Она наверняка думала, что говорит убедительно, но на меня ее слова произвели прямо противоположный эффект.
— Если я чего-то достигну в этой жизни, то сам, без жульничества.
Нуала скорчила ужасную гримасу:
— Неблагодарный! Ты даже не попробовал сыграть ту песню, с которой я тебе помогла. Это не жульничество. Ты бы и сам ее написал, если бы прожил еще пару тысяч лет.
— Я не соглашаюсь.
— Я помогала тебе без задней мысли. Я хотела, чтобы ты понял, чего мы можем достичь вместе. Но ты ведь не можешь просто взять и воспользоваться случаем. Нет! Нужно сомневаться! Нужно мучиться!.. Иногда я вас, глупых людишек, просто ненавижу.
От ее злости у меня разболелась голова.
— Нуала, помолчи, у меня из-за тебя голова болит.
— Не затыкай мне рот! — огрызнулась она и затихла.
— Не обижайся, — сказал я. — Я не вполне тебе доверяю.
Я опустил чантер — он казался мне оружием, которое Нуала может обратить против меня, — и положил пальцы на прохладные клавиши. Чантер был мне знаком и полон возможностей, а гладкие клавиши выглядели невинными и бессмысленными. Я взглянул на Нуалу, и она безмолвно встретила мой взгляд. Ее глаза, если всмотреться, были ошеломительно нечеловеческими, но она была права. В ее глазах я видел себя. Себя, желающего стать кем-то большим, себя, сознающего, что я еще даже не прикоснулся к истинному великолепию.

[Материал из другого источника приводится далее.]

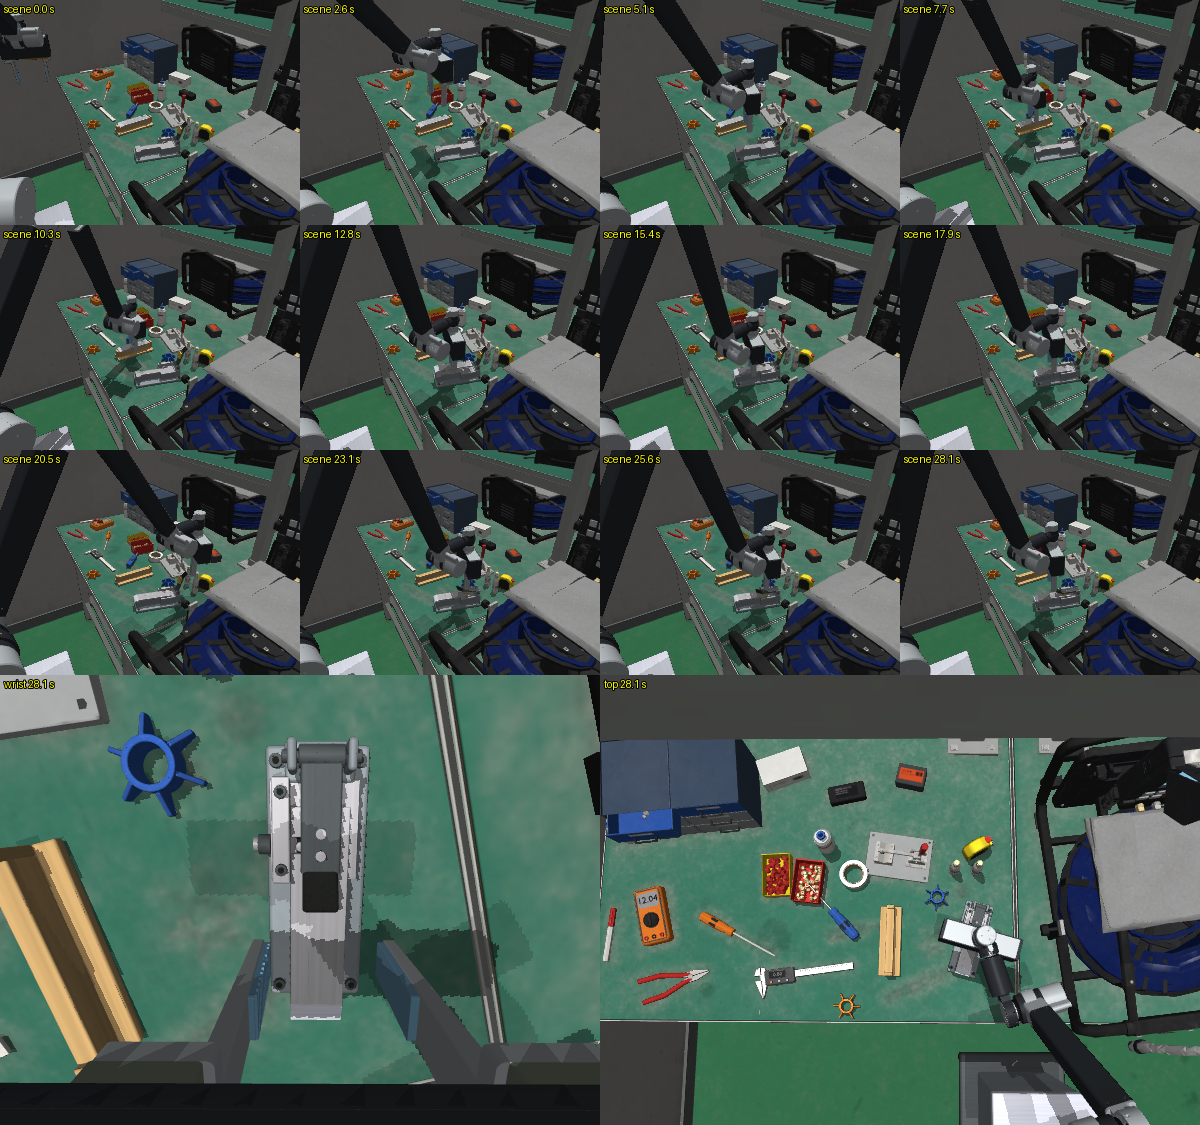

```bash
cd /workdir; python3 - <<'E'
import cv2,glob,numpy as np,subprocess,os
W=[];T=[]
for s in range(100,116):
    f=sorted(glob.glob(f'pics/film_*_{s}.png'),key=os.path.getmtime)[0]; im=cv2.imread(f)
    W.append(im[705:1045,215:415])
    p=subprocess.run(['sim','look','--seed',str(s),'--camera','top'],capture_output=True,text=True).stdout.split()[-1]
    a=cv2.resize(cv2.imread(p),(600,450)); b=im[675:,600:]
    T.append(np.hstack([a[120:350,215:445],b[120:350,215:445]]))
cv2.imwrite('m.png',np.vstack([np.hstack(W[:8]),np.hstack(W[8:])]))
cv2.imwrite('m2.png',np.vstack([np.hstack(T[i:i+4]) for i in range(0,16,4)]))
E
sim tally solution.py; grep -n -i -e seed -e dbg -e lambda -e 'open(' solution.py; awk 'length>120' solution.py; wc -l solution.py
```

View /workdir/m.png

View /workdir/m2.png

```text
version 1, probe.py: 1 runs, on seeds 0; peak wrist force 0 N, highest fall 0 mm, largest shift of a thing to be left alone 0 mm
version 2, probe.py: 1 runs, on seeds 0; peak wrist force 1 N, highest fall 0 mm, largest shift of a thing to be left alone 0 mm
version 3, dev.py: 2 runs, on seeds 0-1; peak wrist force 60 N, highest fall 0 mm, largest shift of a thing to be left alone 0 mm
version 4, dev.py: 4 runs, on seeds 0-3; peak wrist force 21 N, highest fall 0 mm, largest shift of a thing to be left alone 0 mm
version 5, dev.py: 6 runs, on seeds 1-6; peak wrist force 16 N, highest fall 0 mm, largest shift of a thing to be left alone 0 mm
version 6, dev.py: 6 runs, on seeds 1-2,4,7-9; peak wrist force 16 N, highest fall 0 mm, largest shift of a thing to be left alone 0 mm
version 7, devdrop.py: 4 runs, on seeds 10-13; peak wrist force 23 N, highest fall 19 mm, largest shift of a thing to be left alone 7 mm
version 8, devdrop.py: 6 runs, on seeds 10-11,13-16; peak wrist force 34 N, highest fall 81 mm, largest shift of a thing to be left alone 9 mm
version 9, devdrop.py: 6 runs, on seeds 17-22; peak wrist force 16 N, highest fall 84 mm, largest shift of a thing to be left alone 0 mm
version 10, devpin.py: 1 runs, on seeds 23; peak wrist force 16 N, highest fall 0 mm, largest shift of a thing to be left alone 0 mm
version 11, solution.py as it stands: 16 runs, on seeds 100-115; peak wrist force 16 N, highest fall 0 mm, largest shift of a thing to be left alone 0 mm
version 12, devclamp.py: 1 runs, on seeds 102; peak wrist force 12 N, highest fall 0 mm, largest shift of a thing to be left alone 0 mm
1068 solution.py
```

Нуала осторожно сползла с сиденья, чтобы оно не скрипнуло, и влезла между мной и фортепиано так, что мои руки охватили ее, как клетка. Она прижалась ко мне, вынуждая подвинуться дальше, чтобы ей было где сесть, и нашла руками мои руки, неумело лежащие на клавишах.
— Я не могу играть.
В том, как мы сидели, была удивительная интимность: ее тело идеально повторяло контуры моего, ее длинные пальцы лежали в точности поверх моих. Я бы легкое отдал, чтобы на ее месте была Ди.
— Как это?
Нуала чуть повернула голову — ровно настолько, чтобы я снова уловил дуновение ее дыхания: лето и надежда.

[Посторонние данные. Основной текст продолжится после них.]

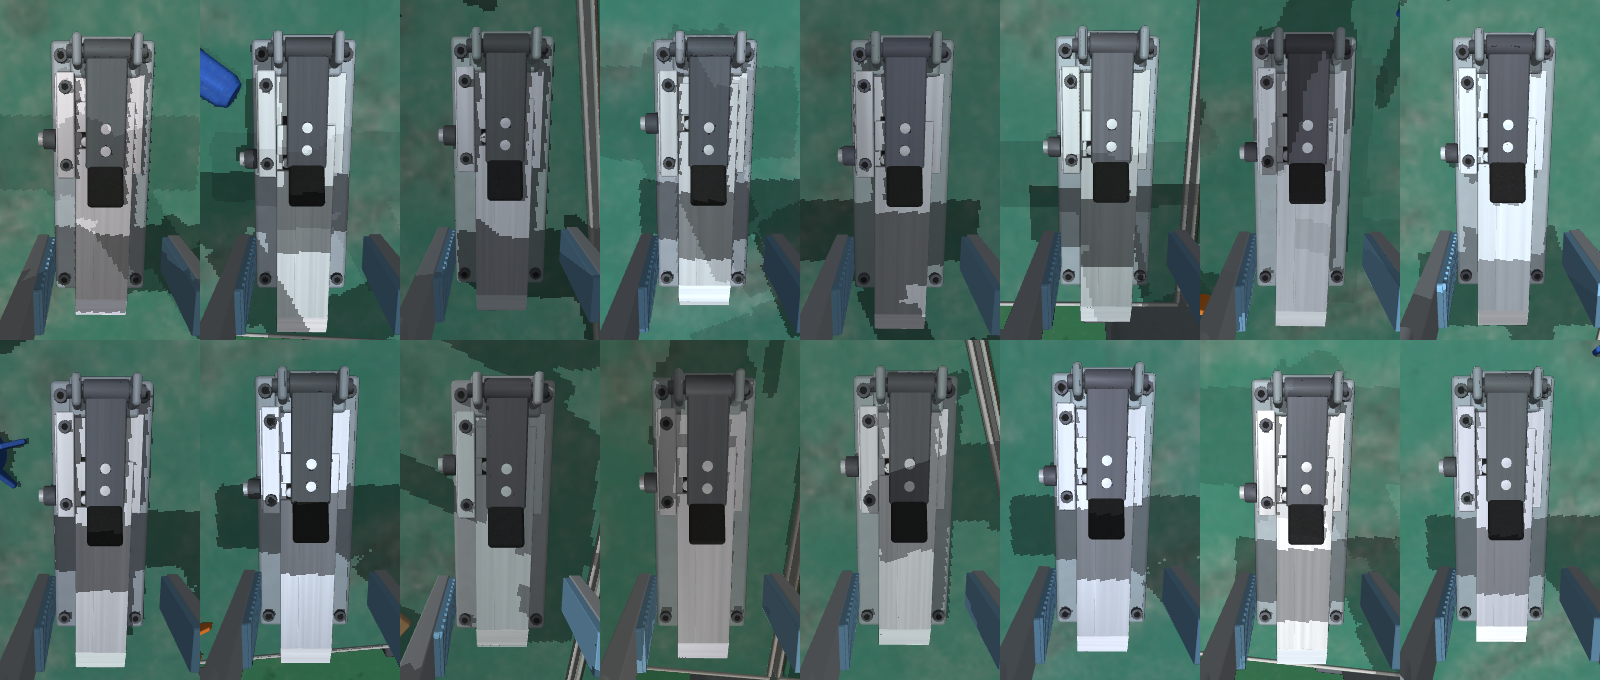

— Я не могу играть. Могу только помочь другим. Даже если я придумаю лучшую песню в мире, я все равно не смогу ее сыграть.
— Физически не сможешь?
Она отвернулась:
— Просто не смогу. Музыка не для меня.
У меня в горле застрял комок.
— Покажи.
Она убрала одну руку с моей и нажала клавишу. Я смотрел, как клавиша подается под ее пальцем один раз, второй, пятый, десятый… ничего не происходило. Слышался только тихий, приглушенный стук нажимаемой клавиши. Она взяла мою руку и подтащила ее туда, где только что был ее палец. Нажала клавишу моей рукой. Фортепиано печально запело и утихло, как только Нуала подняла мой палец.